One organiser confirmed that finding a space required discretion, precisely because “it’s extremely hard to secure some venues, some physical spaces in order to express our political ideas.”
Liberty, Equality, Fraternity?
The irony is hard to miss. France prides itself on freedom of expression, yet Muslims are forced to navigate an environment where speaking openly can trigger surveillance or legal action. D’Imzalene himself is facing legal proceedings, which he believes are meant to silence him and others involved in pro-Palestinian mobilisation. His sin was to use the word “intifada” during a pro-Palestine rally which led to him being prosecuted for antisemitism, which he vehemently denies.

Reflecting on this, he remarked: “When you want to kill your dog, you say it has rabies.”
Yet despite the repression, the tone of the conference was not one of despair. If anything, it was marked by resilience. “Despite the huge repression and the huge crackdown that we’re facing, there’s always a way to express our resistance,” Freschi said. The very act of holding the conference became proof of that resistance.

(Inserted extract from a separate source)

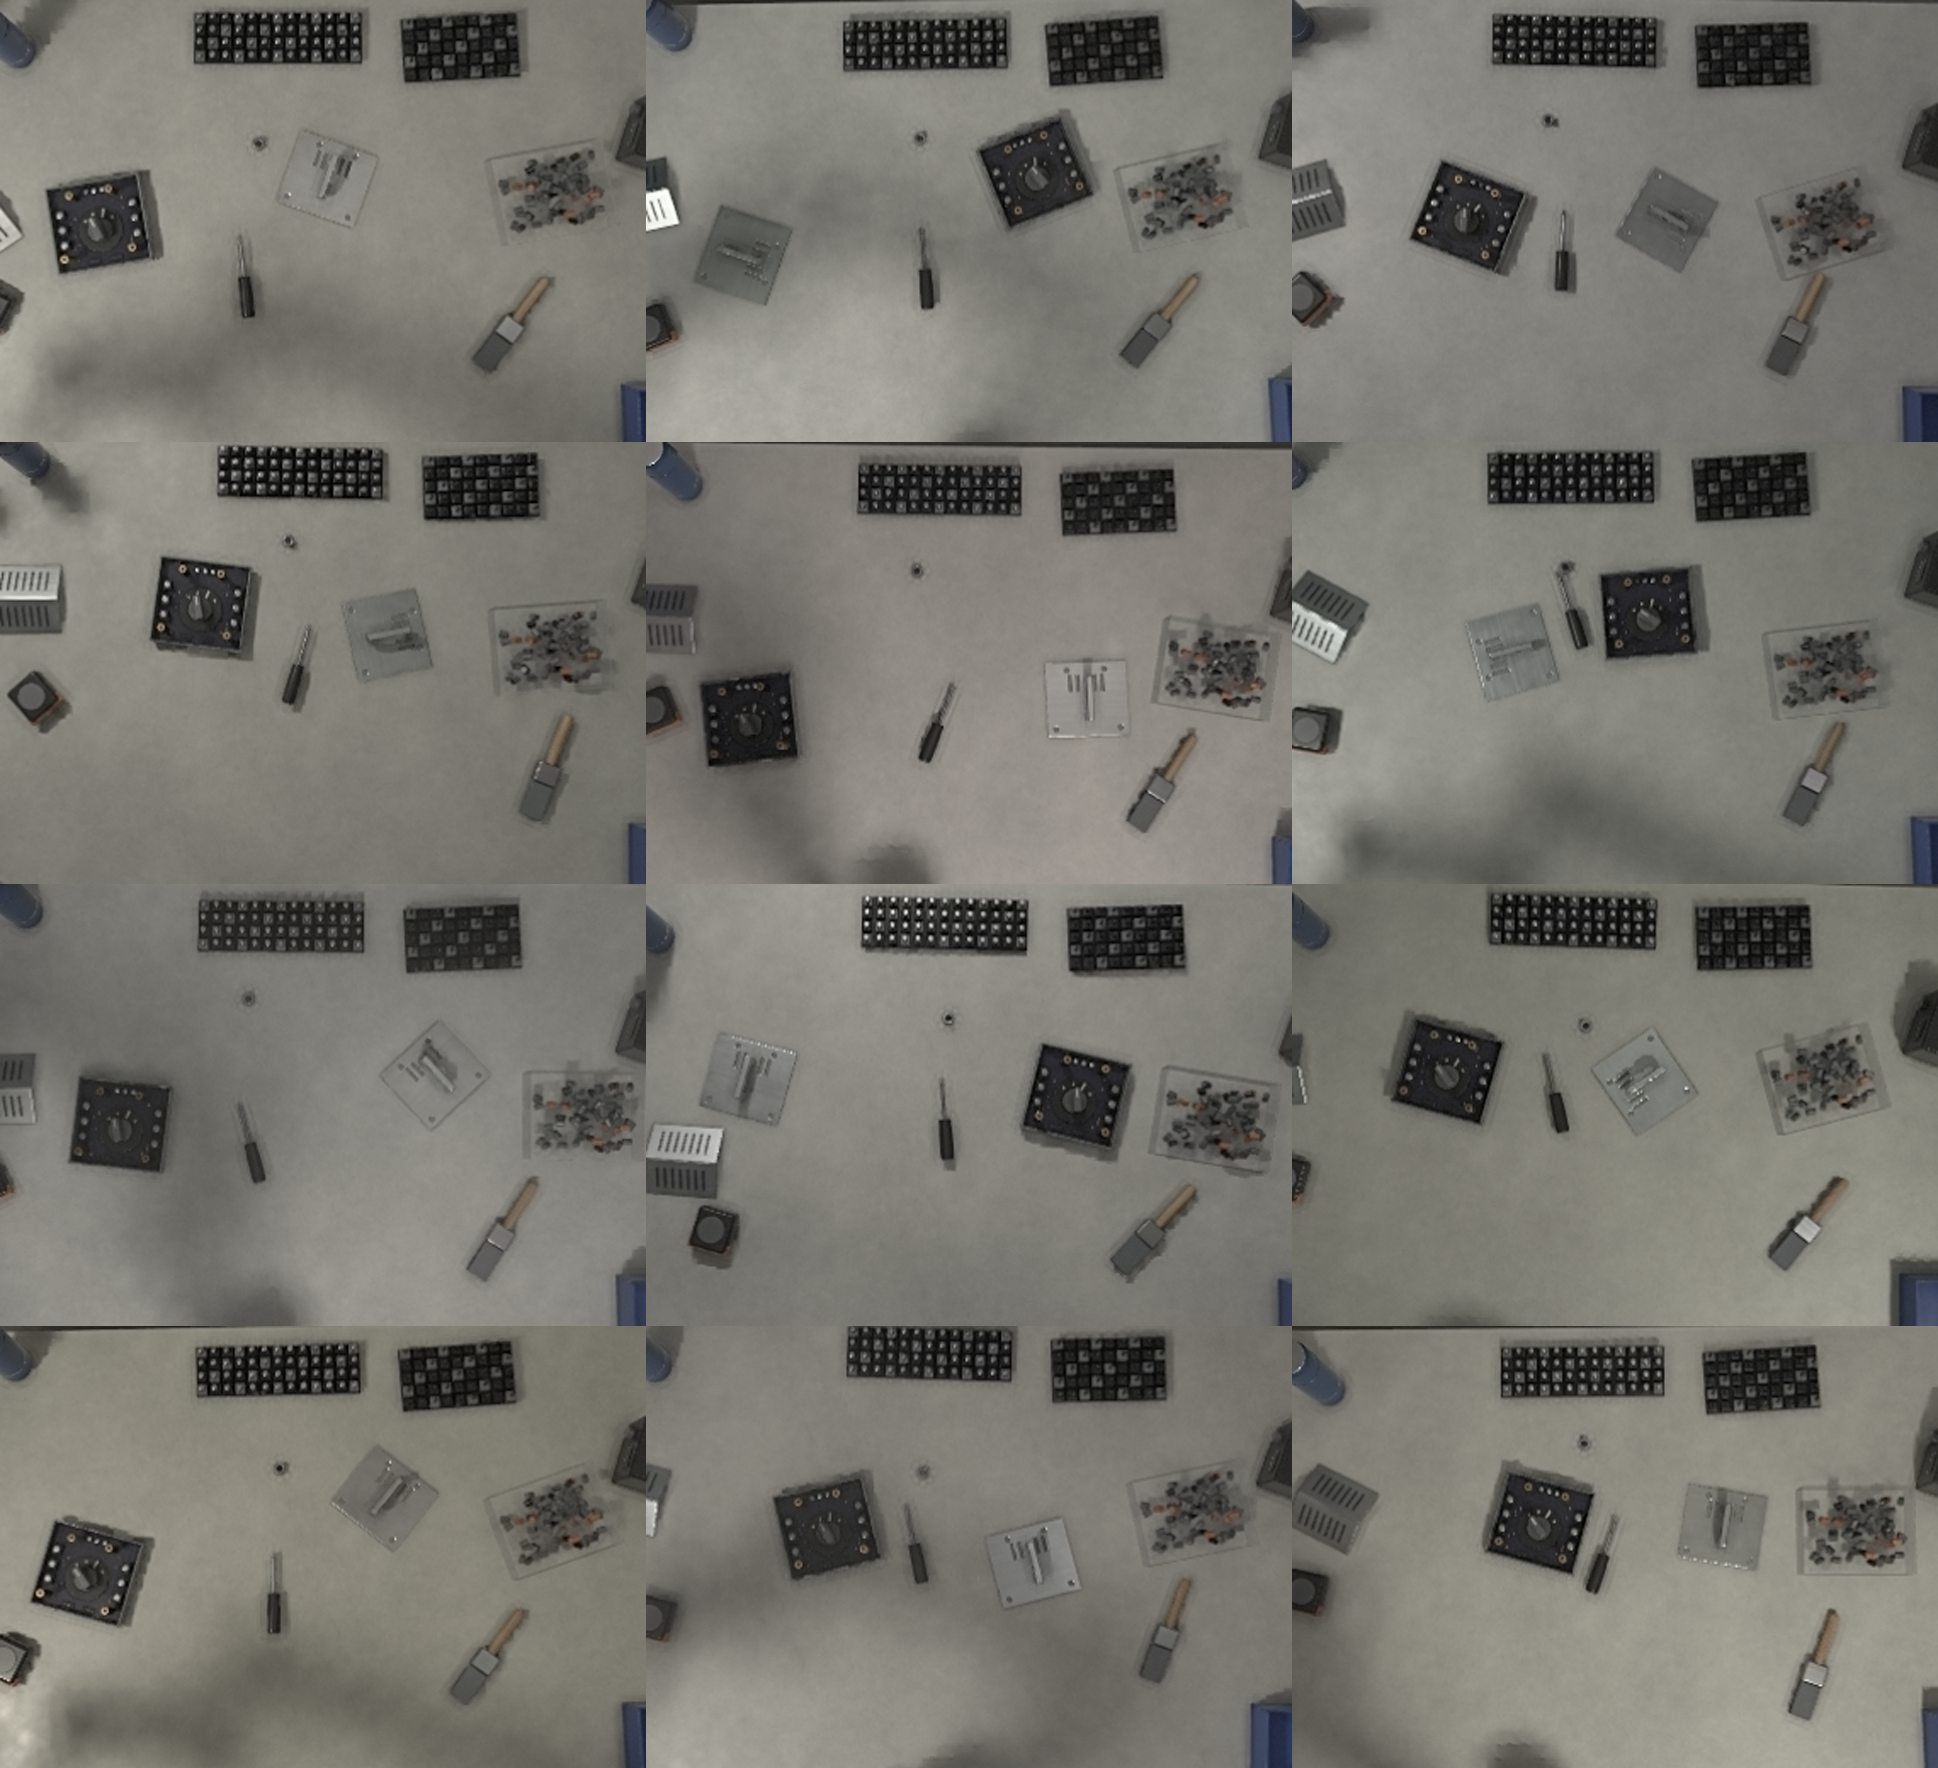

What this gathering revealed is that Islamophobia in France is no longer just a social prejudice — it has become, as one speaker put it, “a grammar in politics.” It structures debates, justifies laws, and shapes who is allowed to speak. And yet, rooms like this one still fill up. People still come. Conversations still happen.
Leaving the conference, I was struck by a simple but unsettling thought: in a country that claims universal values, Muslims now have to fight for the basic right to assemble, speak, and exist publicly as themselves. That this conference happened at all is a success. That it needed courage to happen is the real indictment.